📅 2005-Aug-15 ⬩ ✍️ Ashwin Nanjappa ⬩ 🏷️ book, cryptography, dan brown, mystery ⬩ 📚 Archive
I read the novel Digital Fortress over the rainy weekend. This is Dan Brown’s first fictional work. The story involves the ultra secret NSA and its cryptographic department. The NSA has built a computer with 3 million processors named TRANSLTR which can crack any ciphertext using brute force. But, it is one day challenged with a ciphertext that it cannot crack. The creator of the new encryption algorithm named Digital Fortress threatens to go public with this algorithm if the NSA does not reveal to the world that it has been snooping on the world’s information using TRANSLTR. Wait, there is more. There is a chance that some of USA’s biggest secrets will be revealed to the world.

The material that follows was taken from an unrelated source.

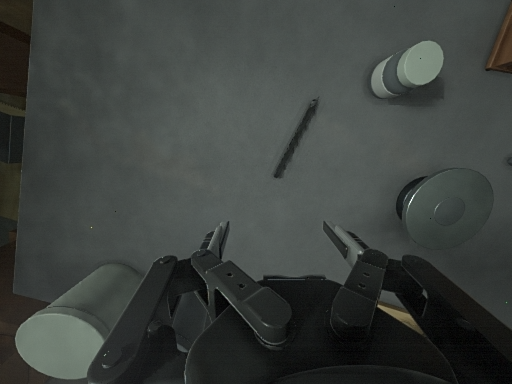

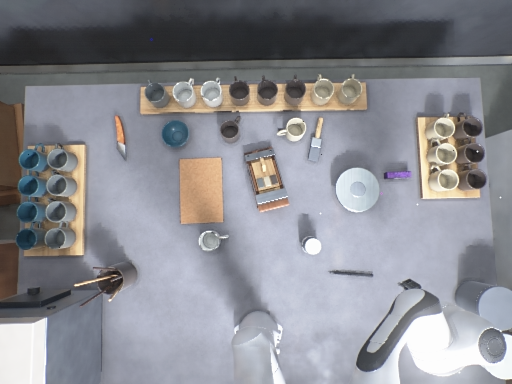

Compared to the popular The Da Vinci Code, Digital Fortress is amateurish, especially the first half of the novel. The main protagonist is a female cryptographer who is in love and has a fabulous figure to boot (as described by the author)! The book rests on cryptography, so the author tries to explain all the crypto jargon in layman terms. This read as quite funny to me in most of the cases. In parts of the book the EFF and the right to information also show up. Thankfully, by the the time I reached the second half, the book became a nail-biting page-turner with Brown throwing up twist after twist. Quite an enjoyable read.